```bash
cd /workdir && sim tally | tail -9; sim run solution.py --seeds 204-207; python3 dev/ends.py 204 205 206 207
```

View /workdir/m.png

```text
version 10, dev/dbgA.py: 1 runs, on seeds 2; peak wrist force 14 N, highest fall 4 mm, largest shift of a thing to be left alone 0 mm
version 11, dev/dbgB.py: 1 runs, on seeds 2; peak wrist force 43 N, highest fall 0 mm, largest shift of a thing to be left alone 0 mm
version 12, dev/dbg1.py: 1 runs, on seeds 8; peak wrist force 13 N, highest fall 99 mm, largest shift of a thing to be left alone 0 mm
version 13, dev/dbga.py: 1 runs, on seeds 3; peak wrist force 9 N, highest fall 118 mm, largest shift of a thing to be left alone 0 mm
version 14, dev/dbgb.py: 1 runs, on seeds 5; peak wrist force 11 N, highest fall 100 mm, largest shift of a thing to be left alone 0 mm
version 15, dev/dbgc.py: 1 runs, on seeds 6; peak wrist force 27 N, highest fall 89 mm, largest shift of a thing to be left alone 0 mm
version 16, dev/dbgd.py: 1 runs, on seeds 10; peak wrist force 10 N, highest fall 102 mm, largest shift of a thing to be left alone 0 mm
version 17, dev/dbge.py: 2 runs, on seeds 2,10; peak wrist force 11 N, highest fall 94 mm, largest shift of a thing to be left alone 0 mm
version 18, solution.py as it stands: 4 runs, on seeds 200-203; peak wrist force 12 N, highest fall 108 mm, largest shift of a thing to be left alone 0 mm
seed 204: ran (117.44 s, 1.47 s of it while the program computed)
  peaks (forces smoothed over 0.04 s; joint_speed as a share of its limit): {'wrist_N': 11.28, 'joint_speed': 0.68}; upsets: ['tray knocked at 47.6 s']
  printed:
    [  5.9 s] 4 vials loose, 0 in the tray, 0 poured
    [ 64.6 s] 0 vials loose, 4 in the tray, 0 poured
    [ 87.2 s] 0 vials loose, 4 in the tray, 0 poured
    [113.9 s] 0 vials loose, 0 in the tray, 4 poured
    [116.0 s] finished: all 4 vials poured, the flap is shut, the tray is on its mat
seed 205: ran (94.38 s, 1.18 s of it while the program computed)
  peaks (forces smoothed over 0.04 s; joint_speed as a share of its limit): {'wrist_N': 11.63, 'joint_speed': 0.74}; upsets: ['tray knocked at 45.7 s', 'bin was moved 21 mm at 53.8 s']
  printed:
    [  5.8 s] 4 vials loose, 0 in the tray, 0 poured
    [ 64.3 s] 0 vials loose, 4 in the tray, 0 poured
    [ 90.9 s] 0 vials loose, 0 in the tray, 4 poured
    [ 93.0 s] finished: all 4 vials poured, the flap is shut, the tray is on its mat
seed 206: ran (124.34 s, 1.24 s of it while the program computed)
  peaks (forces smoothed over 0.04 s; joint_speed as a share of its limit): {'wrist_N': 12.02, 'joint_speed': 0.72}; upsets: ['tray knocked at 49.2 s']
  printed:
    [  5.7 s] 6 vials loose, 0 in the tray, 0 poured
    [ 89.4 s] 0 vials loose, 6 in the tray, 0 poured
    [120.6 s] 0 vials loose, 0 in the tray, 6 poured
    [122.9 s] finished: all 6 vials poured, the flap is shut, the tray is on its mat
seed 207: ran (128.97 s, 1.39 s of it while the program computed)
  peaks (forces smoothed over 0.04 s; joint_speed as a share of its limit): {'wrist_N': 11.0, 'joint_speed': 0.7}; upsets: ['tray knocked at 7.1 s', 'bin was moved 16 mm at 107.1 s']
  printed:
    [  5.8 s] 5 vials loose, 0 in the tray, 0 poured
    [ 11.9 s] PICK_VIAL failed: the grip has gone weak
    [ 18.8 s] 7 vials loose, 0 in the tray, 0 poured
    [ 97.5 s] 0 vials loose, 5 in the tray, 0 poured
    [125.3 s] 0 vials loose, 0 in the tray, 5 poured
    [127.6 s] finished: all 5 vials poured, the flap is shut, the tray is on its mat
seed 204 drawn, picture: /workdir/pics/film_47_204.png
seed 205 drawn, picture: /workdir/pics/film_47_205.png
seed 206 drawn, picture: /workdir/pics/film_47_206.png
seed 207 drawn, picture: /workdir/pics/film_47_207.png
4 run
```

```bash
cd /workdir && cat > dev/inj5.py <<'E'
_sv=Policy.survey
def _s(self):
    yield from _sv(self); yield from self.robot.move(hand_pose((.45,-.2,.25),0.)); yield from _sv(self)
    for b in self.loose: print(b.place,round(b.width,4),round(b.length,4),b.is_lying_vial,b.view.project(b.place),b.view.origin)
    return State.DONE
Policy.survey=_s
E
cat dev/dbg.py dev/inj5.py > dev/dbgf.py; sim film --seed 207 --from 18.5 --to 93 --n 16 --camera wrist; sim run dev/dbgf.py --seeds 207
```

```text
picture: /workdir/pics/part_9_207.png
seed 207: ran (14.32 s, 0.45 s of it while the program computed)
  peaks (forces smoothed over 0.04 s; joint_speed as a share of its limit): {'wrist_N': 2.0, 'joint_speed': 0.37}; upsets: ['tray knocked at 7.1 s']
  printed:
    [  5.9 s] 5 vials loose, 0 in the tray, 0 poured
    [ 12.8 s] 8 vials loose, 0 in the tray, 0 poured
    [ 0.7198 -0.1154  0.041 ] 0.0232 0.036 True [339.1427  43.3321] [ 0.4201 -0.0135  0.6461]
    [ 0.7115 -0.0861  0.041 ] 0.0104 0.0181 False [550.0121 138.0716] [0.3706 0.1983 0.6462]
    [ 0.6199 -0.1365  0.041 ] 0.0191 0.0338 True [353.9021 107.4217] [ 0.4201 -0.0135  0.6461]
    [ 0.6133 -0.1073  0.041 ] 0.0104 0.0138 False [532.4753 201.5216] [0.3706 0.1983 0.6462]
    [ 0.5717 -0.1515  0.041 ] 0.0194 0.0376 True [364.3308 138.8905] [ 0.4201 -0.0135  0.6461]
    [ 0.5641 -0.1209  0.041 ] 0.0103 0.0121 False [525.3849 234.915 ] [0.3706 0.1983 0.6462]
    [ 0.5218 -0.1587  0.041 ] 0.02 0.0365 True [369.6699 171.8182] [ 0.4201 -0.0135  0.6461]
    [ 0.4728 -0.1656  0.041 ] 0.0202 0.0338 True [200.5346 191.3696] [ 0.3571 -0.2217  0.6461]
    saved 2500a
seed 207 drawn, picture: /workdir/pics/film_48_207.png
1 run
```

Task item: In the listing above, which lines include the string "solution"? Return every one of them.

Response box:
cd /workdir && sim tally | tail -9; sim run solution.py --seeds 204-207; python3 dev/ends.py 204 205 206 207
version 18, solution.py as it stands: 4 runs, on seeds 200-203; peak wrist force 12 N, highest fall 108 mm, largest shift of a thing to be left alone 0 mm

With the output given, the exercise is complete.